La gente fue dispersándose poco a poco. Tadrio había desaparecido de la balaustrada, pero el solitario se quedó aún largo rato, provocando la irritación de los camareros, sentado a su mesa, ante lo que le quedaba de refresco de granadina. La noche avanzaba, fluía el tiempo. En casa de sus padres, hacía muchos años, había un reloj de arena... De pronto vio ante sus ojos, como con gran claridad, el frágil aparato. La arena parda y fina corría incesante por el pico de cristal, corría, monótona y silenciosa, eternamente...

Al día siguiente, por la tarde, hizo un nuevo esfuerzo para investigar los aconteci- mientos del mundo exterior, y esta vez con todo el éxito posible. En la plaza de San Marcos entró en una agencia inglesa de viajes, y después de cambiar alguna moneda, dirigió al empleado que le había servido, adoptando un aspecto de forastero, desconfiado, la pregunta fatal. El empleado era un inglés auténtico, correctamente vestido, joven aún, con el cabello partido por la mitad, y emanaba de él esa firme lealtad que resulta tan exótica, tan maravillosa en el Mediodía, donde abunda la expresión ambigua. Comenzó con la eterna canción: «No hay ningún motivo de alarma, señor. Una medida sin importancia seria. Disposiciones de esa naturaleza se toman a menudo para prevenir los posibles daños del calor y del siroco...»

Pero, al levantar los ojos, se encontró con la mirada del forastero, una mirada cansada y un tanto triste, que con una ligera expresión de desprecio se posaba en él. El inglés enrojeció: «Ésta es, al menos -siguió a media voz y con cierta vivacidad-, la explicación oficial, con la que aquí todos se conforman.

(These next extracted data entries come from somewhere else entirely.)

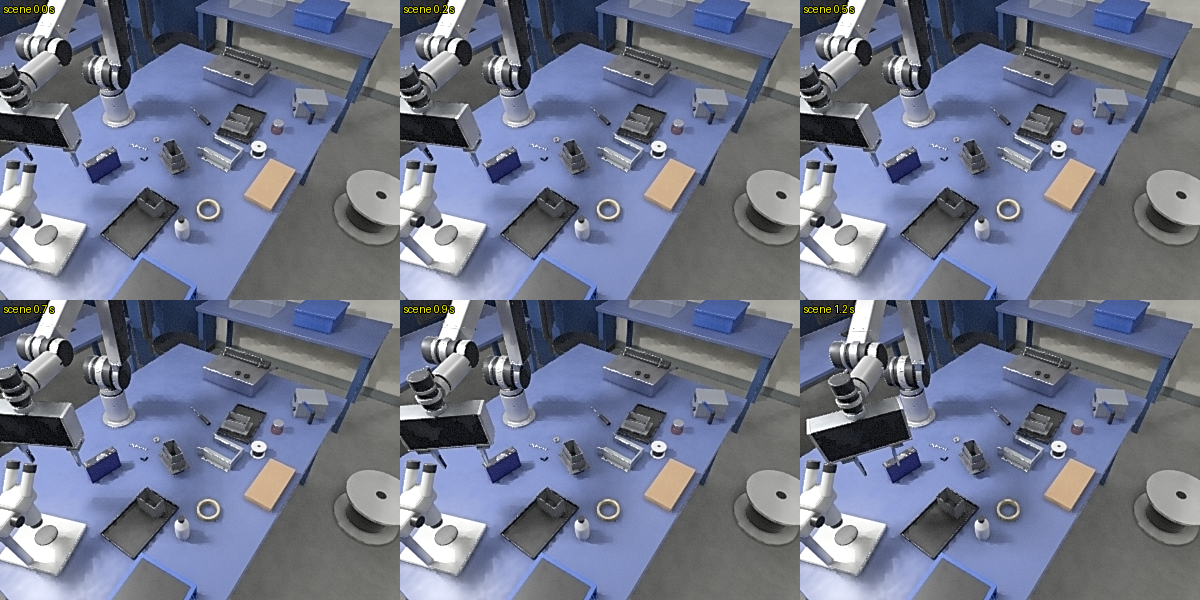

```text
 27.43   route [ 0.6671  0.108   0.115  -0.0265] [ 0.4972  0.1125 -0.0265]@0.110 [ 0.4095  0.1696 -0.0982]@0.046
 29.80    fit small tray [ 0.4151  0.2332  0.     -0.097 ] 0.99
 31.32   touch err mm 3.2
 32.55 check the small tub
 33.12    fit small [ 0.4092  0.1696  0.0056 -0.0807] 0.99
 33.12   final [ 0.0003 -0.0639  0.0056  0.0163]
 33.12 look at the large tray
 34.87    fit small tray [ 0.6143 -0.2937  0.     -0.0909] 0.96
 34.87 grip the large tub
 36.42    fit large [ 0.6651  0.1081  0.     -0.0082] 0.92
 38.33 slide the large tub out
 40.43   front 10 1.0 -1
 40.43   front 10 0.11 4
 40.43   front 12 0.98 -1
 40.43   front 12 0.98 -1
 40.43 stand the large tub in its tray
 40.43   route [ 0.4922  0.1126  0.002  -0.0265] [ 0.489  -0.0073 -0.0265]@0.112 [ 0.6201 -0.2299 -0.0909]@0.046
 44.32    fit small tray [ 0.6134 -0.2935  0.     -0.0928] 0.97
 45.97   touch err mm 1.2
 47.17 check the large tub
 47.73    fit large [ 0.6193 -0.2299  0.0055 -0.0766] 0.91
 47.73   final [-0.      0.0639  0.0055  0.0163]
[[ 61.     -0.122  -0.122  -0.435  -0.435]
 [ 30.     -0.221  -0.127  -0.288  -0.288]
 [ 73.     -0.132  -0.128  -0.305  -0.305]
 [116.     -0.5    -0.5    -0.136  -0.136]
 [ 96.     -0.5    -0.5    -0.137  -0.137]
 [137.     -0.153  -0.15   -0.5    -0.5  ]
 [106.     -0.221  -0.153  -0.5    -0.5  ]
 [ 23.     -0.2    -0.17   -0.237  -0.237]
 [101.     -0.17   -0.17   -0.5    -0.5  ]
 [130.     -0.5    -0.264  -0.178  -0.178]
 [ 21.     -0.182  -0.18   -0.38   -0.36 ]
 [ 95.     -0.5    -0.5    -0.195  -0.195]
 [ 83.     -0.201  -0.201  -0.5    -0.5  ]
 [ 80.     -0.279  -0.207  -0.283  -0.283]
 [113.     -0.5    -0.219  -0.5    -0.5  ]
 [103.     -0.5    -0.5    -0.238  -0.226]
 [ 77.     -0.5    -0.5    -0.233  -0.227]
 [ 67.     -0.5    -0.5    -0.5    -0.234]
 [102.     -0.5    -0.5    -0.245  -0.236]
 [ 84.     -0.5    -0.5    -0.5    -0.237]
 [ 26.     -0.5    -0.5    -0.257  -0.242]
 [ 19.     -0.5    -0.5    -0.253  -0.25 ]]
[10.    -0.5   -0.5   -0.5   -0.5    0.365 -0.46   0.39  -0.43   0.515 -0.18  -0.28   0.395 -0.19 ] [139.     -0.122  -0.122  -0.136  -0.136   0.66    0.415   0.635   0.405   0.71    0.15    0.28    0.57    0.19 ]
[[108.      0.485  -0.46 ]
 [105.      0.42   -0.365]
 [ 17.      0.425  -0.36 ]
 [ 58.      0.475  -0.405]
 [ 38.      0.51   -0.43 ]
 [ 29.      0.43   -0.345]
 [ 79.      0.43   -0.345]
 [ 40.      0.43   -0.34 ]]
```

Sin embargo, creo que hay algo más detrás de esto.» Luego, en su lenguaje honrado y preciso, contó lo que realmente ocurría.

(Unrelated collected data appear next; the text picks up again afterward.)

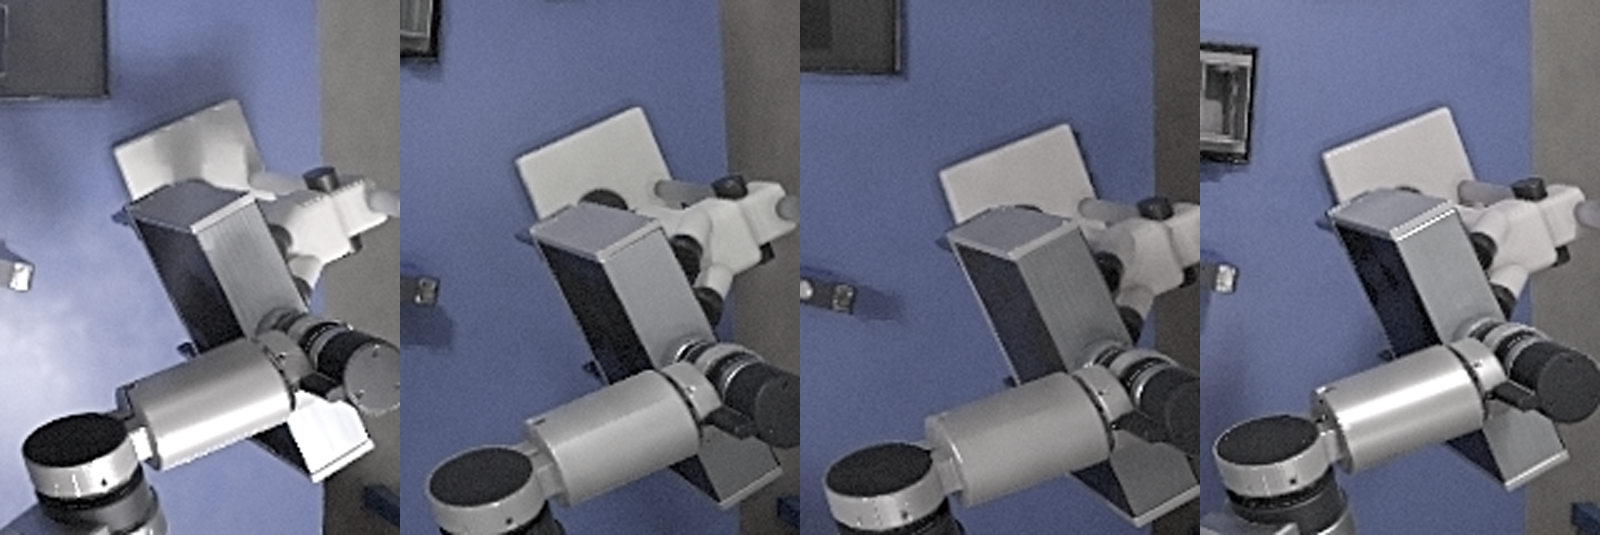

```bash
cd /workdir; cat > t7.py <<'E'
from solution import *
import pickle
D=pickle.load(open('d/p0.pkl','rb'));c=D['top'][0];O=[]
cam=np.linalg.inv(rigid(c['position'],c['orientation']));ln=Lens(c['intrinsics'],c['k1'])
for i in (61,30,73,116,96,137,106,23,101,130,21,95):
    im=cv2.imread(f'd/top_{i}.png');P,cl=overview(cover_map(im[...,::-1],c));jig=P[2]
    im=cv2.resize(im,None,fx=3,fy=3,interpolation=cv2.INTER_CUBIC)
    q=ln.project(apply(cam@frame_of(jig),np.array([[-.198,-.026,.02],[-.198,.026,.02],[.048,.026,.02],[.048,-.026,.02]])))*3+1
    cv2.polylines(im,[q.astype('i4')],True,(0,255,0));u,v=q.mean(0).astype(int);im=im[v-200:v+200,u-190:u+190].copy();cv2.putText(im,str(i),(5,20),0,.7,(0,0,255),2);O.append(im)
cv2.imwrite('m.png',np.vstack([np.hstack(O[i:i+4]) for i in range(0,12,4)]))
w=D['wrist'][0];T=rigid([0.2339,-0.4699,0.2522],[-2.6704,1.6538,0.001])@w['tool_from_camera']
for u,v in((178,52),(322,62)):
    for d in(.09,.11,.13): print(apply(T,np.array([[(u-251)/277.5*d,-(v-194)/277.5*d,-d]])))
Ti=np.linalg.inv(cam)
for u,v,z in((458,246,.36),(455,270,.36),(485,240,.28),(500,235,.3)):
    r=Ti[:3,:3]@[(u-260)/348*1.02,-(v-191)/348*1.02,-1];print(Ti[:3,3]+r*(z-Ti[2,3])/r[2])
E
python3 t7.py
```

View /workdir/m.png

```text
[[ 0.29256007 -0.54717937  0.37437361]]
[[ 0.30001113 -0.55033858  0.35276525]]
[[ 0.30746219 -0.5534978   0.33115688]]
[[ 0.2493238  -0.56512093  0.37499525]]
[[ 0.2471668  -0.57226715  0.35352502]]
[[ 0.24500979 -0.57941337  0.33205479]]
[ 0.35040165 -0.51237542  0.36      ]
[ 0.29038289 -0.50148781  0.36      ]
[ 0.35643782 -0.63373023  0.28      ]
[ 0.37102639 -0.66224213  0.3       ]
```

Hacía ya varios años que el cólera indio venía mostrando una tendencia cada vez más acentuada a extenderse. Nacida en los cálidos pantanos del Delta del Ganges, y llevada por el soplo mefítico de aquellas selvas e islas vírgenes, de una fertilidad inútil, evitadas por los hombres, en cuyas espesuras de bambú acecha el tigre, la peste se había asentado de un modo permanente, causando estragos inauditos en todo el Indostán; después, había corrido por el Oriente, hasta la China, y por Occidente hasta Afganistán y Persia. Siguiendo la ruta de las caravanas, había llevado sus horrores hasta Astracán y hasta el mismo Moscú. Y mientras Europa temblaba, temerosa de que el espectro entrase desde allá por la tierra, la peste, navegando en barcos sirios, había aparecido casi al mismo tiempo en varios puertos del Mediterráneo; había mostrado su lívida faz en Tolón, Palermo y Nápoles; había producido varias víctimas, y estallaba con toda su intensidad en Calabria y Apulia. El norte de la península había quedado inmune. Pero, a mediados de mayo, habían descubierto en Venecia, en un mismo día, los terribles síntomas del mal en los cadáveres ennegrecidos, descompuestos, de un marinero y de una verdulera. Estos casos se mantuvieron en secreto. Pero poco después se habían presentado diez, veinte, treinta casos más en diversos barrios de la ciudad. Un hombre de una villa austríaca, que había ido a pasar unos días en Venecia, había muerto en su tierra, al volver, mostrando síntomas indudables. De este modo habían llegado a la Prensa alemana las primeras noticias de la peste. Las autoridades de Venecia respondían que nunca había sido más favorable el estado sanitario de la ciudad, y tomaban las medidas más necesarias para combatir el mal. Pero podían estar infectados los alimentos; las legumbres, la carne, la leche. La peste, negada y escondida, seguía haciendo estragos en las callejuelas angostas, mientras el prematuro calor del verano, que calentaba las aguas de los canales, favorecía extraordinariamente su propagación.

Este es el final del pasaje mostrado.